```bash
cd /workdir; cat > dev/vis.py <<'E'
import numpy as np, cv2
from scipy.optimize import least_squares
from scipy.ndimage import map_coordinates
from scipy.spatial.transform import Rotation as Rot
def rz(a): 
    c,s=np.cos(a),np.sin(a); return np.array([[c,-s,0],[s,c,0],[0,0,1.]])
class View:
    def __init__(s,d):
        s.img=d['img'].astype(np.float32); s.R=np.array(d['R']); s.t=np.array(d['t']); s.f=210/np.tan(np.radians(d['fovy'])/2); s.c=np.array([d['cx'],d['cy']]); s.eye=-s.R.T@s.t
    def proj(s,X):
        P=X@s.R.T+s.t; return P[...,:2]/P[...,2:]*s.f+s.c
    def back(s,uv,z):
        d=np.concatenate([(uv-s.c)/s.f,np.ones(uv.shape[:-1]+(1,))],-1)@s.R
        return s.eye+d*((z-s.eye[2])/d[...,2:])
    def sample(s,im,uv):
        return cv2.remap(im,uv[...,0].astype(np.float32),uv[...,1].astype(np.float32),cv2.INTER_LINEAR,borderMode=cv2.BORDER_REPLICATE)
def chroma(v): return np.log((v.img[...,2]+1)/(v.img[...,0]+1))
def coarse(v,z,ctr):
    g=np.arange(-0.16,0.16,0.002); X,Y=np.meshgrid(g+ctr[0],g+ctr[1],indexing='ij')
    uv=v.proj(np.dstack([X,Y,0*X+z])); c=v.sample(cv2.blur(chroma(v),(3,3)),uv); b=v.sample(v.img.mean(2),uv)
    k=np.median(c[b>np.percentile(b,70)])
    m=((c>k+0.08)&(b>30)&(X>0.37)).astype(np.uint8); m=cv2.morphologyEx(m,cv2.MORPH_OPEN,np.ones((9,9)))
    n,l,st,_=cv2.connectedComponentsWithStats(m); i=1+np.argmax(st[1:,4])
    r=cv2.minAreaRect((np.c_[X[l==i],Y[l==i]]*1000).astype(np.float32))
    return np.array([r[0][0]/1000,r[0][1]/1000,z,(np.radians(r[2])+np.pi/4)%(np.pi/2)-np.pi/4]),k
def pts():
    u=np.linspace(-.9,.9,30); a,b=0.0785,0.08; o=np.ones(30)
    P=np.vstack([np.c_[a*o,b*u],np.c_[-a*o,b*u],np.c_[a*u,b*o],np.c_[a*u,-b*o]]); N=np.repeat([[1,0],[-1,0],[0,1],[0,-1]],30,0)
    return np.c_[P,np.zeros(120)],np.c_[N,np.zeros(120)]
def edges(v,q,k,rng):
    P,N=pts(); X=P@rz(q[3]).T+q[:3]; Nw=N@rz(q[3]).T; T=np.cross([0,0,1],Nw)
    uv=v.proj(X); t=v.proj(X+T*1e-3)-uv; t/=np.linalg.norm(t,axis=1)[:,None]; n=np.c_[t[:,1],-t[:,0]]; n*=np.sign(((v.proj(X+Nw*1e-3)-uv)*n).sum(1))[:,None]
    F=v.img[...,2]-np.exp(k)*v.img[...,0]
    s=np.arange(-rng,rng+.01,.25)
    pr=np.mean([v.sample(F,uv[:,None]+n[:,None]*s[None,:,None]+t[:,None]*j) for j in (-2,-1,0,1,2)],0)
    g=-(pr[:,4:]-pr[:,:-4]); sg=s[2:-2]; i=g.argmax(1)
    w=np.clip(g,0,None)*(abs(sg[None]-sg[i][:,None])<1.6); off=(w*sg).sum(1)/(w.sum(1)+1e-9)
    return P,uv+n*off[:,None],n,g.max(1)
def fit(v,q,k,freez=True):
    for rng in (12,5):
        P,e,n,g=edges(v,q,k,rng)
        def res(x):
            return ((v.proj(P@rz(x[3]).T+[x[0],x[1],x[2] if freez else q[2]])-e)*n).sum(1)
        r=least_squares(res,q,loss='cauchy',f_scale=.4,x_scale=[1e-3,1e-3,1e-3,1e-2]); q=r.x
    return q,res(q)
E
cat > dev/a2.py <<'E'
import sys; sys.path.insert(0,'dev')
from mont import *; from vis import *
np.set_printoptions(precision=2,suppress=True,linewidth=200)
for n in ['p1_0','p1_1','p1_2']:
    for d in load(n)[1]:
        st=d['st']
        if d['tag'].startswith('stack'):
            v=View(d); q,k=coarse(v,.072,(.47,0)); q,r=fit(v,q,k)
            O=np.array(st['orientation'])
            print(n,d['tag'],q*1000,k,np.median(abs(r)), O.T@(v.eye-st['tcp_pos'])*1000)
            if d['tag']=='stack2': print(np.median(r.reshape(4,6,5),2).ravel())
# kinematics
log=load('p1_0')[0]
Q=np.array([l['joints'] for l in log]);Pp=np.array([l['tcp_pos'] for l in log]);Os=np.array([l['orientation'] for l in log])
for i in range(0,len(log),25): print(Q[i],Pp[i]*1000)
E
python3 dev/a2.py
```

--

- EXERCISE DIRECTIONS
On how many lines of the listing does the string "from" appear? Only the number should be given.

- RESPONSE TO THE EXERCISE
4